Cardiology societies push Medicare to pay for tricuspid TEER
Six multispecialty cardiovascular societies have called on the Centers for Medicare and Medicaid Services (CMS) to approve payments for tricuspid transcatheter edge-to-edge repair (T-TEER) for the treatment of tricuspid valve regurgitation (TR).
The American Association for Thoracic Surgery (AATS), American College of Cardiology (ACC), American Society of Echocardiography (ASE), Heart Rhythm Society (HRS), Society for Cardiovascular Angiography and Interventions (SCAI) and Society of Thoracic Surgeons (STS) all signed on to a 13-page letter to CMS outlining why T-TEER should be reimbursed.
Earlier this year, the U.S. Food and Drug Administration cleared the Abbott TriClip for the treatment of TR. Abbott formally requested CMS develop a national coverage determination (NCD) for T-TEER. CMS initiated a National Coverage Analysis (NCA) process Oct. 3. This included a 30-day comment period, in which the multispeciality letter was included.
The letter included clinical studies and other scientific information to inform their decisions regarding the creation of a NCD. CMS will now consider the available clinical evidence on treating TR with T-TEER. CMS said it will release a proposed decision memo by April 3, 2025.
"The societies are supportive of the development of a National Coverage Determination (NCD) for T-TEER," the presidents of each society wrote in letter. "T-TEER represents an emerging technology to treat severe TR. Candidates for this technology have tricuspid valve disease severe enough to cause symptoms, despite optimal medical therapy and are at intermediate or greater risk for TV surgery. The TriClip device is currently the sole T-TEER device approved by the U.S. Food and Drug Administration (FDA)."

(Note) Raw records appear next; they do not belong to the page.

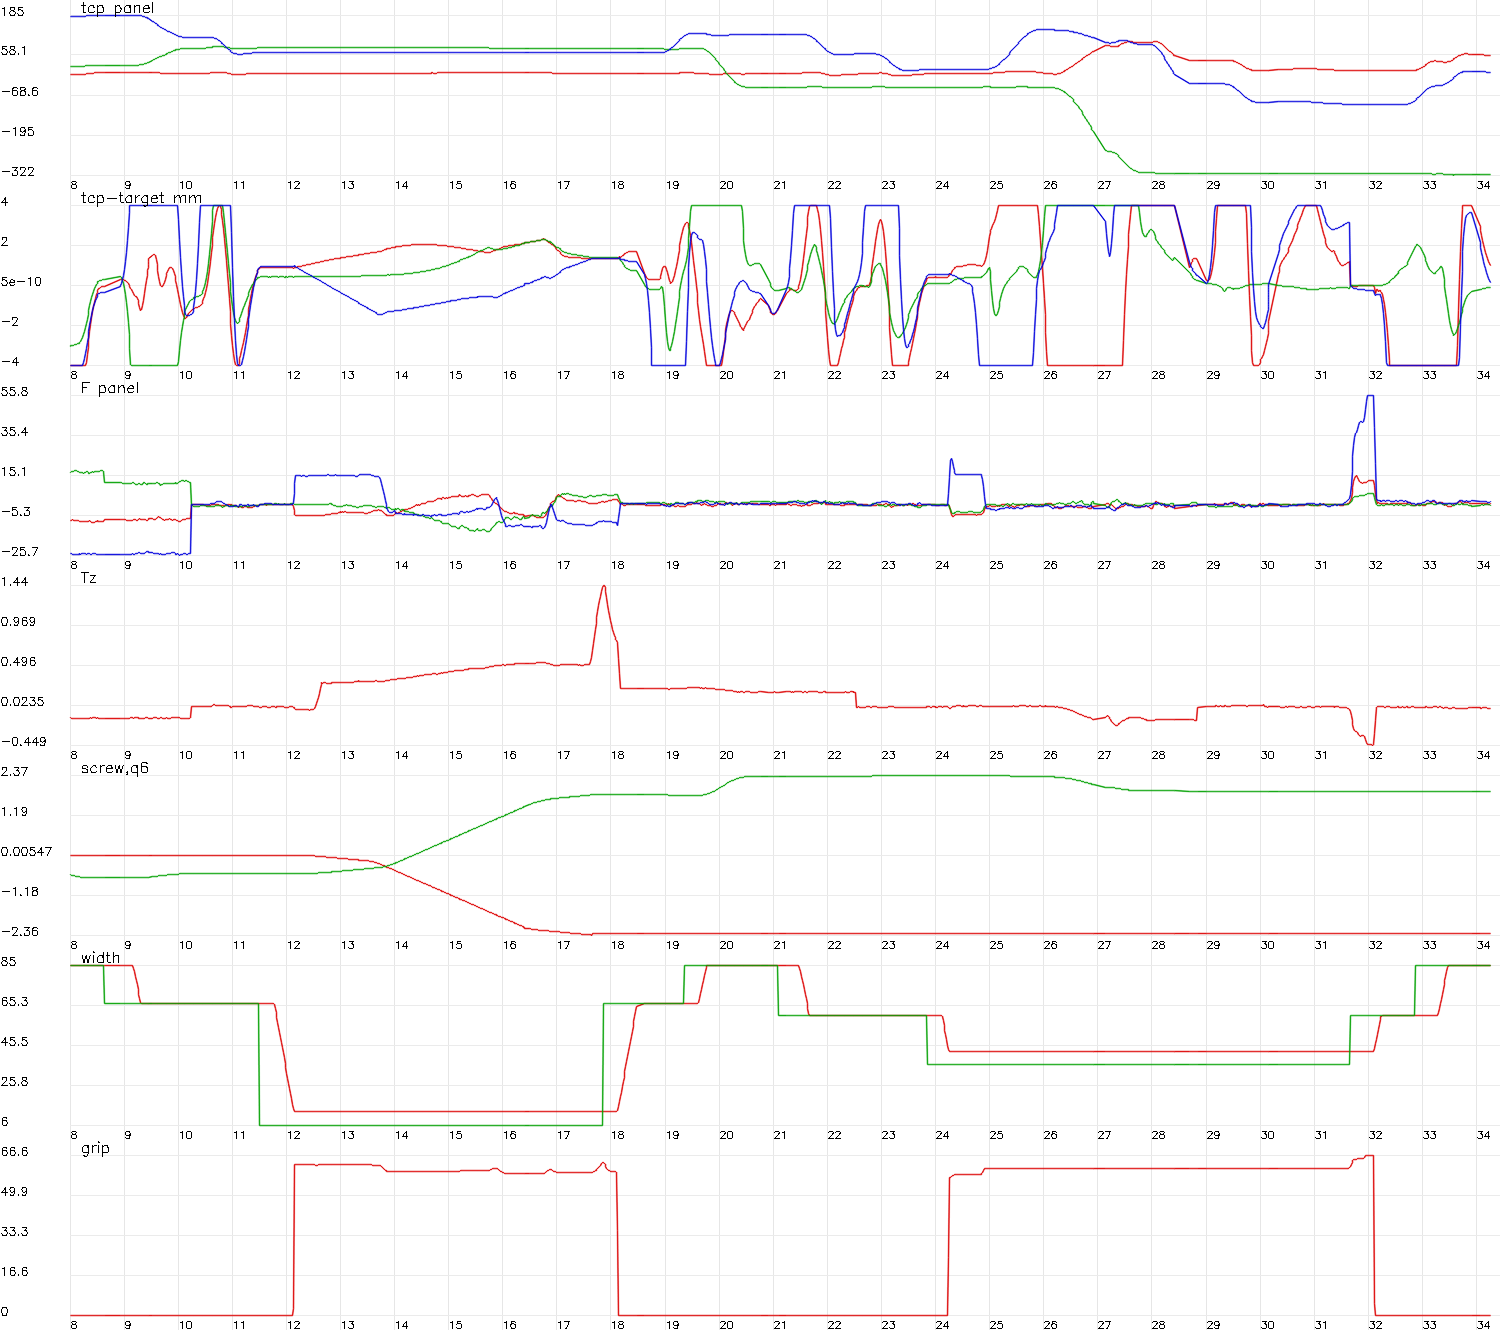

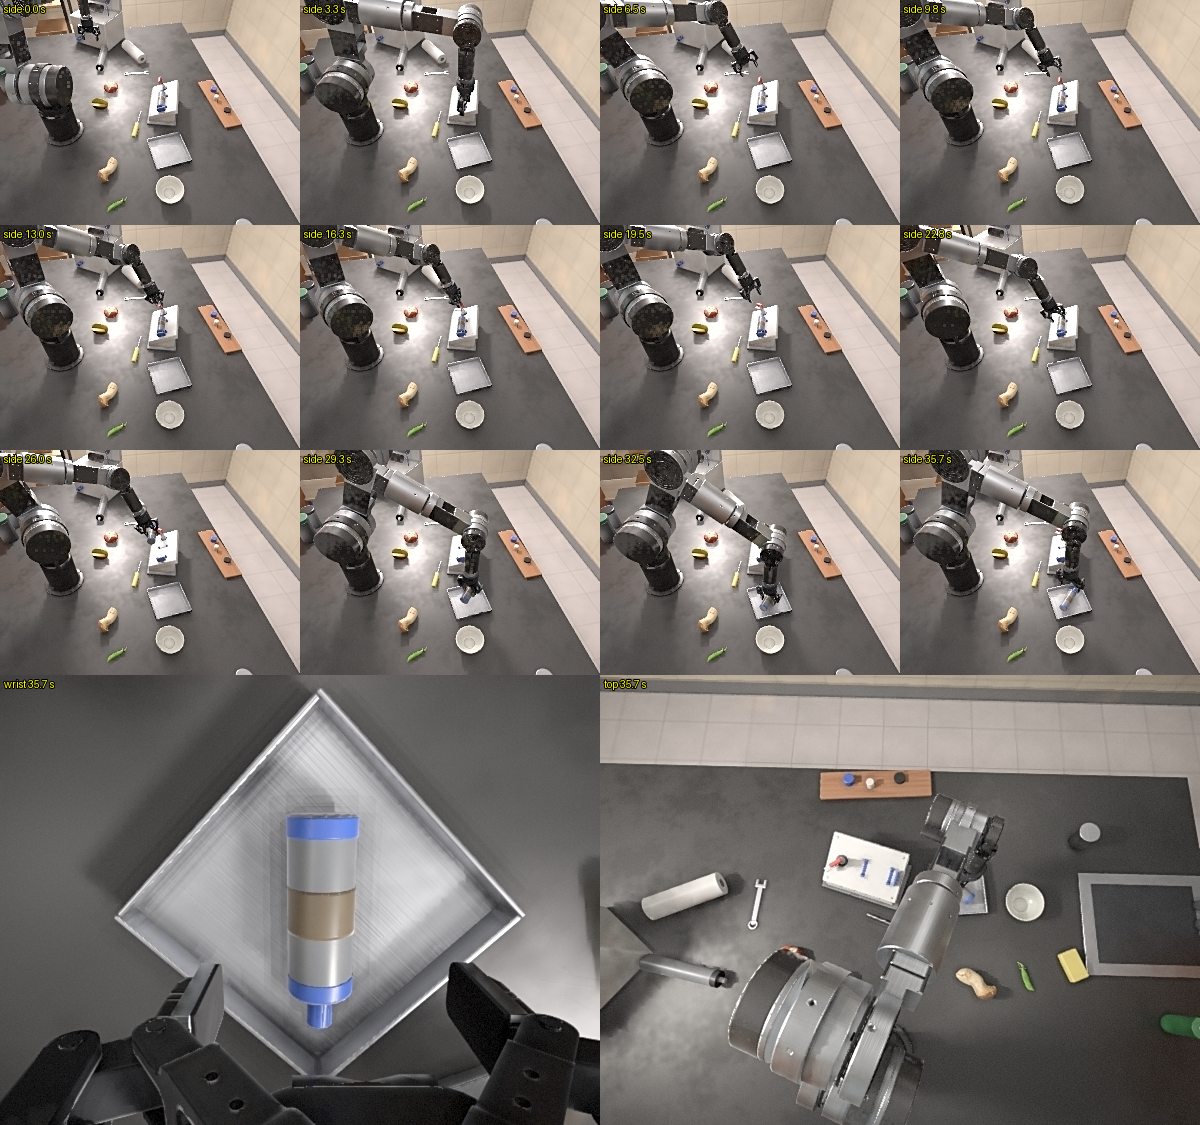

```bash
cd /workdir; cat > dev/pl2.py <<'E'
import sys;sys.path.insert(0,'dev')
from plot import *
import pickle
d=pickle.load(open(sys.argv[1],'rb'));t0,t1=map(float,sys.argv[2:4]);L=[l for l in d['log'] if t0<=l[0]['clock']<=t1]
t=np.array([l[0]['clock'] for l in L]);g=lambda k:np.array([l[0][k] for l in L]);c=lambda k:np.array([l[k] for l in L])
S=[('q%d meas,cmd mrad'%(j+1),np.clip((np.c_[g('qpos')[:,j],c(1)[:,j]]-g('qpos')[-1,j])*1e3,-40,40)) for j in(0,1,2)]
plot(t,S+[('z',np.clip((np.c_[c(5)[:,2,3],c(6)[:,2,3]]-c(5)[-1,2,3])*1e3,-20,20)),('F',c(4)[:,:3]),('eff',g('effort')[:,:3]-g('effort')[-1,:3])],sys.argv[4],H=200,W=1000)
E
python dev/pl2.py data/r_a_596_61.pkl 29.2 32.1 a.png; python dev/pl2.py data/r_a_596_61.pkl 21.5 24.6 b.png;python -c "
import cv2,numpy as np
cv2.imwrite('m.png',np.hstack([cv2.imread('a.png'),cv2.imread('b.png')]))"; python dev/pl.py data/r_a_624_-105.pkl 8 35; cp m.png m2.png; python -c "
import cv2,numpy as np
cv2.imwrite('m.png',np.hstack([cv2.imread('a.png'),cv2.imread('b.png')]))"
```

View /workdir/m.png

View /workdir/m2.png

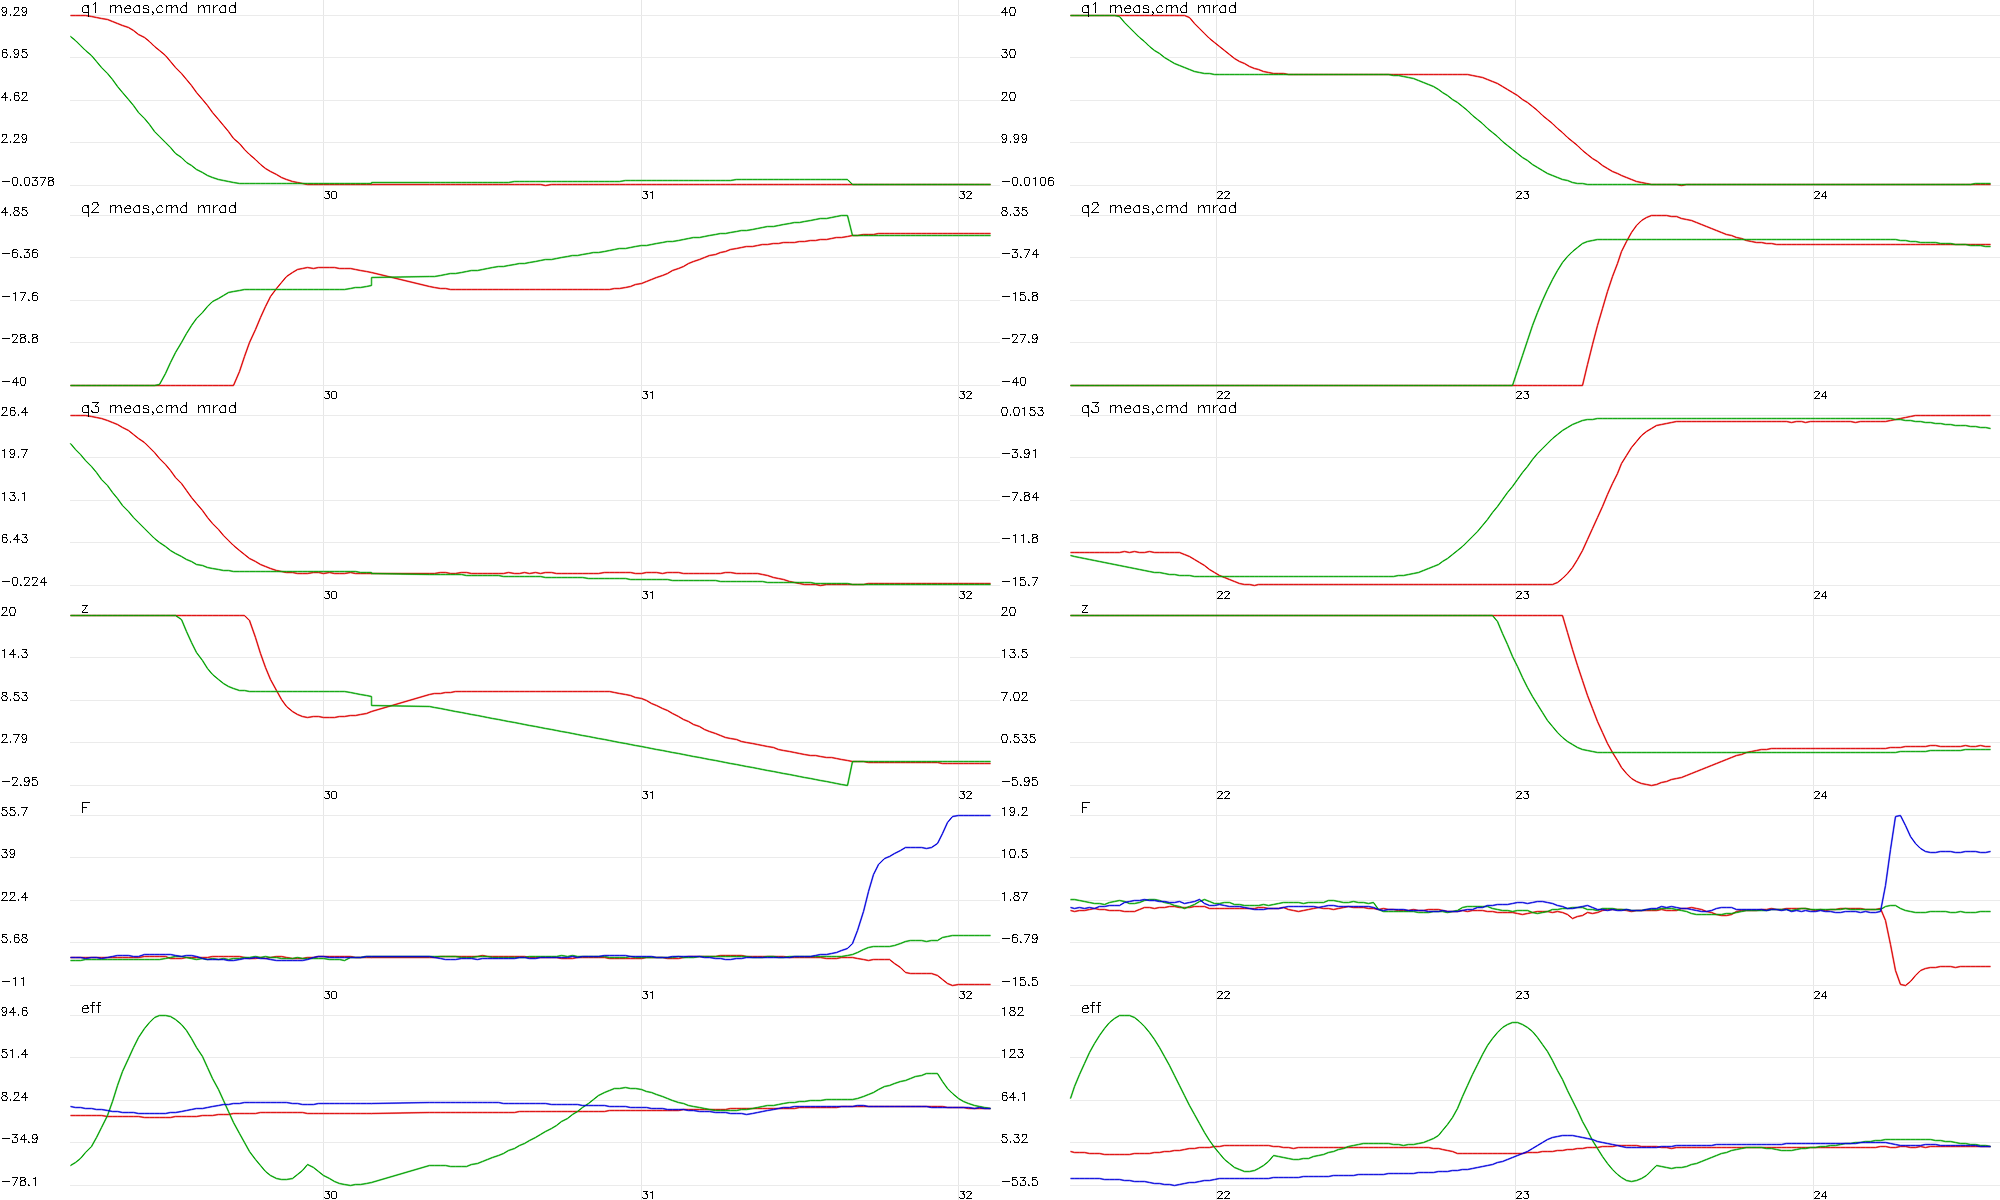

The letter goes on to outline the importance, role and composition of an ideal T-TEER multidisciplinary heart team, factors when determining patient selection, patient evaluation, and requirements for T-TEER programs. The societies also proposed the development of a STS/ACC T-TEER registry to monitor outcomes data. This would be a supplement the existing Trancatheter Valve Therapies (TVT) registry for TAVR and mitral valve TEER.
Additional supporting evidence for T-TEER
The TriClip was cleared by the FDA using data from the first 350 patients in the TRILUMINATE IDE trial. While that data did not show superior efficacy for T-TEER compared to optimal medical therapy, it did show large enough improvements in patient quality of life that experts felt the therapy had merit. However, new data showing efficacy will likely help change the narrative for T-TEER.
Just a couple days before the multi-society letter was sent to CMS, new data data presented at the Transcatheter Cardiovascular Therapeutics (TCT) 2024 meeting confirmed efficacy for the first time in new TRILUMINATE data that included all 570 patients in the trial.
“In the expanded cohort, all three primary efficacy endpoints for hospitalization, heart failure, mortality, and need for tricuspid surgery, showed improvement. This is significant because, previously, two out of the three outcomes had shown equivalency,” explained Gilbert H. Tang, MD, professor in the department of cardiovascular surgery at the Icahn School of Medicine and surgical director of the Structural Heart Program at the Mount Sinai Health System, who presented the findings and spoke to Cardiovascular Business in an interview.